Mr. HEAD: There are no factories. There's no industry other than agriculture, but my philosophy is: What do we do? Do we always just say there's nothing here, or do we try to do something about it? Nobody's going to say, `Bring in a factory and bring in industry here.' That's not going to happen. But I'm not a complainer. I'm not the one to just sit back and say, `Poor, poor me.' I'm saying that there are opportunities that exist that we gotta create if they don't exist.
(Unintelligible), how you doing?
Unidentified Woman: All right. How you doing?
ELLIOTT: Across from an abandoned train station, local residents are pumping gas and shopping at a sparsely stocked convenience store operated by Head's agency.
Mr. HEAD: I tell you, it was an abandoned building pretty much. It didn't have any gas. We hadn't had gas in this community in the last probably 20, 30 years.
ELLIOTT: The agency also operates a day care, a vegetable growing program and a rehabilitation center. Head says the idea is to empower people here to change their plight despite a history of racism and neglect.
Mr. HEAD: I don't think the system is so much against us now. I think we're against ourselves, because it's going to have to be people that--especially these young people who go and get degrees and who develop skills, they're going to have to just stay and say, `You know, we're going to have to make something happen here.'
ELLIOTT: Depending on others to save them hasn't worked, he says.
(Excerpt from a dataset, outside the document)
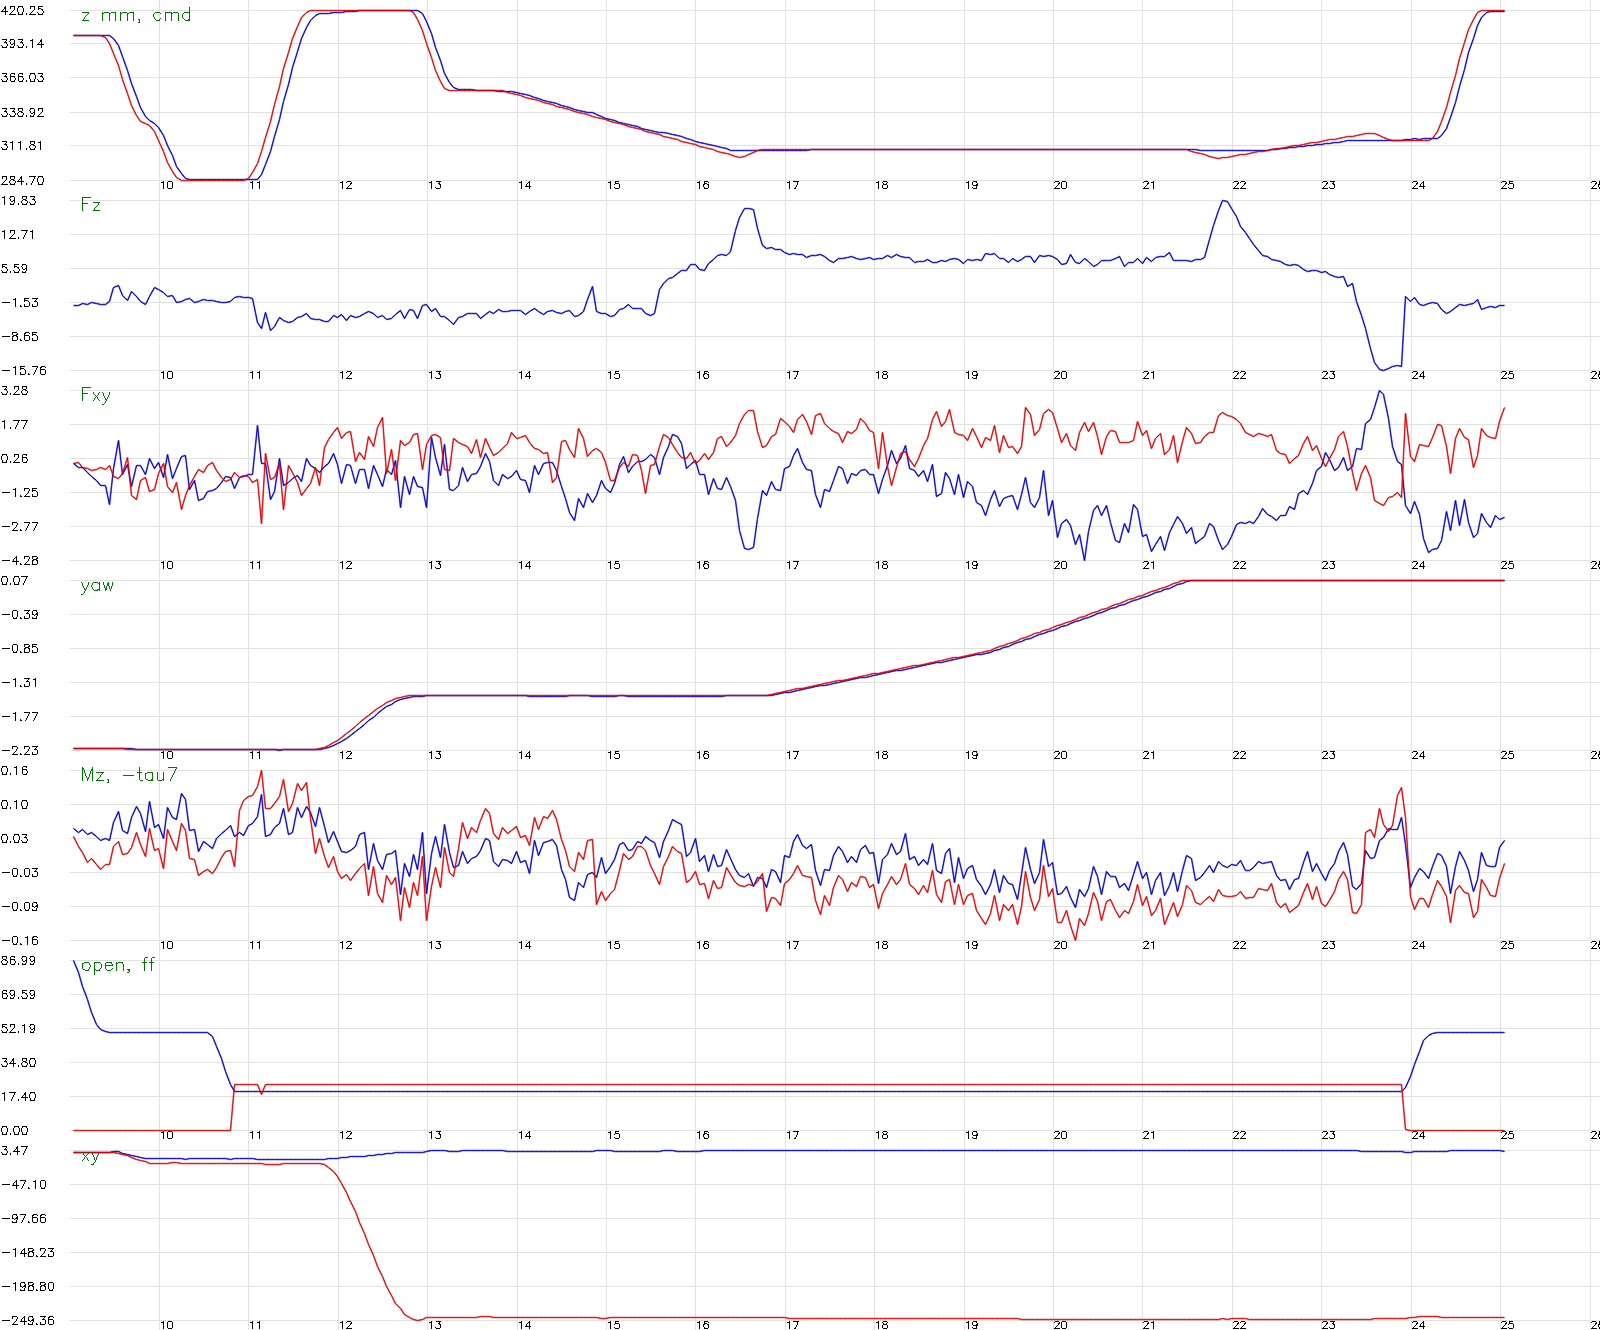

Mr. HEAD: I think we're being prostituted a lot. I think people take advantage of our poverty, and Holmes County is the poorest in the state of Mississippi. And I think there are people who exploit that. They know that we're in this condition. They will say, `We're going to set this up to help these people.' People give them money, but the conditions are the same as they were when they first got the money.
ELLIOTT: The job issue is a problem throughout the delta, even in the cities. The Greenville area lost about 2,000 manufacturing jobs between 1993 and 2002, leaving people hungry for work, says local businesswoman Sue Evans.
Ms. SUE EVANS (Enterprise Corporation of the Delta): If a job becomes available, you have hundreds of people waiting in line. Sometimes, if there's 20 jobs, you could have 200 people applying. It's just unbelievable the needs of jobs. I think a lot of people thought that some of the jobs were going to come back in manufacturing, and they never did. There's kind of a disjointedness. And, you know, when the jobs leave and you think they're coming back, so you wait, and it doesn't come. So then, what happens, you have to kind of reinvent yourself.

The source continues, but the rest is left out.